Mesoporous ZnO nanoclusters as an ultra-active photocatalyst

Morphology modulation of nanostructured materials are highly crucial for various applications including photocatalysis, drug delivery, etc. In this study, mesoporous zinc oxide (ZnO) nanoclusters (MZN) were synthesized via a simple, cost-effective, low-temperature wet chemical route and further sucessfully utilized for photodegradation of Rhodamine B (RhB). Firstly, polystyrene (PS) nanospheres (~300nm) were prepared by polymerization of styrene in aqueous solvent. Then the MZN were achieved by formation of ZnO nanoparticles-shell over the surface of PS nanospheres via esterification of zinc acetate dihydrate in isopropyl alcohol followed by toluene dissolution of PS core. The as-synthesized MZN were spherically-shaped, porous in nature with a diameter of ~ 400nm and composed of well-arranged highly-crystalline ZnO nanoparticles (~ 5nm).
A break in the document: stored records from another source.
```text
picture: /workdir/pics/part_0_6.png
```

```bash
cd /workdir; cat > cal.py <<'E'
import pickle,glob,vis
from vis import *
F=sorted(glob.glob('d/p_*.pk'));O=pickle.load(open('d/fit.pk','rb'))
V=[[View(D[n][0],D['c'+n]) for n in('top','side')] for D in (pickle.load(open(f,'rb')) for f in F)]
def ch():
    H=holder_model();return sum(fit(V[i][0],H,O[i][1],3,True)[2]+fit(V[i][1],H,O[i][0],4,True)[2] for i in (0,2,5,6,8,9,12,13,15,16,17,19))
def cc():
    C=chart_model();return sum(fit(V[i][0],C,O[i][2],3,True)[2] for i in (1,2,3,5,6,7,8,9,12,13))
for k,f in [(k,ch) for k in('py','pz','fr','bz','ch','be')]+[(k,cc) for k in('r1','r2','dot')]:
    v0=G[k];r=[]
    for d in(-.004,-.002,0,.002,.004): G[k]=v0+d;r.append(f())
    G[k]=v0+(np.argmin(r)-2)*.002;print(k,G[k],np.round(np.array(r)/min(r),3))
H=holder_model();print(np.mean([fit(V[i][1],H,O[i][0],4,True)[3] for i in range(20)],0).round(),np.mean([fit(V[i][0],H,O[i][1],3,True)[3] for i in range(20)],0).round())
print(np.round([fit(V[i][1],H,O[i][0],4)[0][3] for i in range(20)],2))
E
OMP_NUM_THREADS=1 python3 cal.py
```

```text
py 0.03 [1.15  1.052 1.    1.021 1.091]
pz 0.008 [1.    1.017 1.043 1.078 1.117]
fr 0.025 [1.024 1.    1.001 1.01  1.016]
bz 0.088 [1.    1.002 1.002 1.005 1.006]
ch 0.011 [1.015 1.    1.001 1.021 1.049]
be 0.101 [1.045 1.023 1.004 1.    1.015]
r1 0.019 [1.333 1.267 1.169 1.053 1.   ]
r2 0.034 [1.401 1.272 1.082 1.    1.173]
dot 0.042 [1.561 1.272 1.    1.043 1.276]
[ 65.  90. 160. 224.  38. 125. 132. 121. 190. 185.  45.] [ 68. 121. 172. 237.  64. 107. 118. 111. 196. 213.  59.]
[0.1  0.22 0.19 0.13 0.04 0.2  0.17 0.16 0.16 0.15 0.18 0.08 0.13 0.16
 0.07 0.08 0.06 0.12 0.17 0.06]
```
The MZN also exhibited a high surface area of 78.3±5.4m2g−1 and an average pore diameter of ~26nm. Furthermore, this unique structure demonstrates an expeditious photodegradation of RhB under UV illumination, monitored by UV–visible spectroscopy at different time intervals until the dye was completely degraded to colorless end products. Fast RhB decomposition was observed with a degradation rate of ~98% within initial 40min which can be attributed to the porous nature, large specific surface area and excellent electron accepting features of the engineered nanoclusters.